De dia amassa barro, de noite canta. Percorre as rádios para programas de calouro, frequenta boates e até joga futebol (foi reserva de Zizinho, no Bangu). Era um boêmio de copo e de alma.
"João, você sabe ler?" "Ler eu sei. Não sei é escrever: os pinguinhos me atrapalham."
Estava paralítico havia oito anos, com dificuldade de falar, pobre e mais pobre ainda do que quando nasceu.
"Zé (era assim que me chamava), quero voltar para Pedreiras do Maranhão. Mesmo se eu morrer na China, quero ser enterrado em Pedreiras." (Não sei por que diabo ele foi pensar na China.)

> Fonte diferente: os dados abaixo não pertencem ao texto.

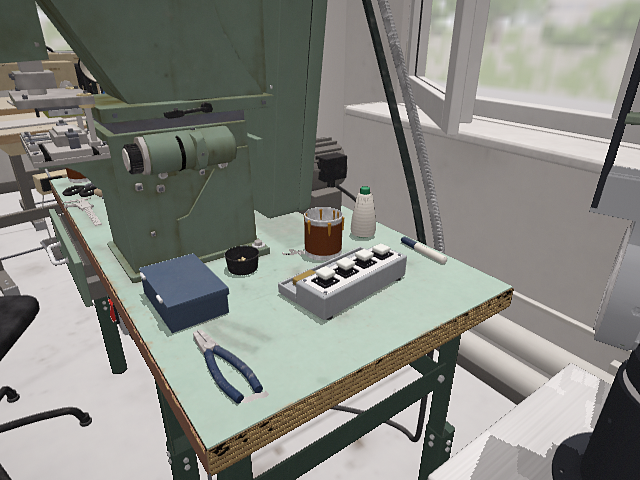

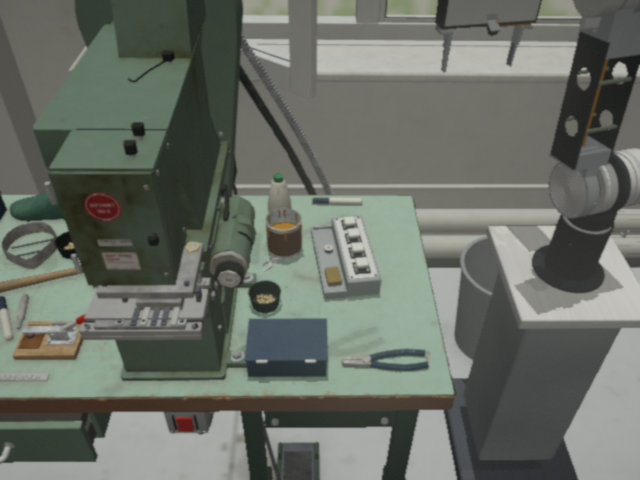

Estava nos últimos anos perdido dentro do seu corpo. Não era a sua alma atribulada que carregava o corpo, era o corpo atribulado, paralítico e deformado que carregava sua alma. A mesma de sempre.
"Nunca deixei de ser compositor. Não me arrependo de nada. Quis ser compositor. Sou assim e vou morrer assim. Quero viver e morrer na minha terra. Sou feliz e pronto. Moro no Rio, mas vim para Pedreiras descansar eternamente..." (Foi sua última entrevista.)
Éramos amigos. Na Presidência, me telefona: "Zé, tem uma professora belga, loira bonita de danar, que veio ao Brasil me estudar. Eu estou estudando ela. Agora quer voltar. Você manda uma passagem para ela passar uns dias nas Europas. Ida e volta, pois o estudo não acabou.".
João do Vale, olhos brilhantes e matreiros, dentro daquela pele preta como as noites mais lindas do Maranhão, inteligência e sagacidade, talento e carne de música, alma de cantador (Pedreiras, 1933 - S. Luís, 1996).